For this problem set, we will be using real data. We will analyze the height and weight of the athletes at the 2012 London Olympics. You can find the CSV for this dataset here.

Reading the Data

  1. Use DictReader from import csv to read the CSV data file into a list of dictionaries named athletes, where each row is a dictionary.
  2. Create a list named ages that is a simple list of integers of all the ages in our file.
  3. Create two lists named ages_female and ages_male that is a simple list of integers of the ages of female and male athletes.
  4. Create three lists weights, weights_female, and weights_male, much like parts 2 and 3, that are simple lists of integers values of the weights from athletes.
  5. Create three lists heights, heights_female, and heights_male, much like parts 2 and 3, that are simple lists of integers values of the heights from athletes.
  6. Create a list called bmi, which is a list of the body mass index (BMI) values for each athlete in our list. (HINT: BMI = weight {kg} / (height {meters} * height {meters}).)
  7. Much like part 5, create two lists bmi_female and bmi_male, which include just the BMI values for the female and male atheletes respectively.

NOTE: This problem set deals with the BMI because it is easy to calculate for this particular data set. However, the BMI has many limitations, and it does not fully represent the health of the human body.

Basic Stats

  1. Find the mean and standard deviation of: ages, ages_female, and ages_male. What do you now know about the age of Olympic athletes? Is this what you expected?
  2. Find the mean and standard deviation of: heights, heights_female, and heights_male. We probably expect the average man to be somewhat taller than the averge woman. Is that true for Olympic athletes?
  3. Find the mean and standard deviation of: weights, weights_female, and weights_male. We probably expect the average man to be somewhat heavier than the averge woman. Is that true for Olympic athletes?
  4. Find he mean and standard deviation of: bmi, bmi_female, and bmi_male. What is a typical BMI for an Olympic athlete?

Stats

  1. How do the geometric mean and harmonic mean compare for heights_female?
  2. How do the geometric mean and harmonic mean compare for weights_male?
  3. Build a 10-bin histogram from the bmi list.
  4. Build a histogram for the heights_female and heights_male lists, starting at 120 cm and going to up to 220 cm in 10 cm increments.

Percentiles

If Angelina Jolie and Brad Pitt were in the athletes list above, here is what their lines would look like:

{'Name': 'Angelina Jolie', 'Age': '40', 'Sex': 'F', 'Weight (kg)': '56.5', 'Sport': 'Acting', 'Height (cm)': '173'}
{'Name': 'Brad Pitt', 'Age': '52', 'Sex': 'M', 'Weight (kg)': '78', 'Sport': 'Acting', 'Height (cm)': '180'}
  1. What percentile is Angelina Jolie's weight, compared to the weights_female list?
  2. What percentile is Brad Pitt's height, compared to the heights_male list?
  3. What percentile would Angelina and Brad fall into in bmi_female and bmi_male respectively?
  4. What percentile would YOU fall into, in your respective sex height, weight, and bmi? (No judgements!)

Interpolation

Let's try and fit our data. First, we will try to interpolate between the age and the BMI of our Olympic athletes. As it happens, interpolation is meant for the situation where we have one X value for one Y value. Since we have many duplicate ages among our athletes, this is not a good fit. While taking a small sample of the data is fine for education, it is probably not what we would do with this data in real life.

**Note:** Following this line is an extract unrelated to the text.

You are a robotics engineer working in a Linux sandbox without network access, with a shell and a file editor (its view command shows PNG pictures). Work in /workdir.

  1. Use dict and zip to make a dictionary of the first 25 athletes in your ages and bmi lists. Name your dictionary bmi_by_age.
  2. Create a ordered list, named age_keys of the ages in bmi_by_age. (Use sorted and .keys().)
  3. Create a list, named bmi_values, of the bmi values associate with each age in age_keys. (Use a for loop and your age_keys along with bmi_by_age.)
  4. Create a function f_linear that is an interpolation of age_keys and bmi_values. (Use interp1d.)
  5. Create a function f_cubic that is a cubic interpolation of age_keys and bmi_values. (Use interp1d along with kind='cubic'.)
  6. Try different ages in your f_linear and f_cubic functions. How well do they match each other? How well do they match the data? Do they make sense?

Optimize

Let's try to analyze all of our data points (athletes) in a slightly more realistic way. A good start would be to use a more general curve-fitting approach.

Just to help you through the process, here is the data you're trying to fit:

Olympic Female Age vs BMI

  1. Convert the following from lists to numpy.array: ages_female, ages_male, bmi_female, and bmi_male.
  2. Create a function named linear that takes x, a, and b and returns ax + b.
  3. Use curve_fit and your linear function to fit the data where female athletes ages are the x-value and female athletes BMI are the y-values. Do you think your fitted function matches the plot above?
  4. Use curve_fit and your linear function to fit the data where male athletes ages are the x-value and male athletes BMI are the y-values. Do you think your fitted function seems reasonable? How could you test that?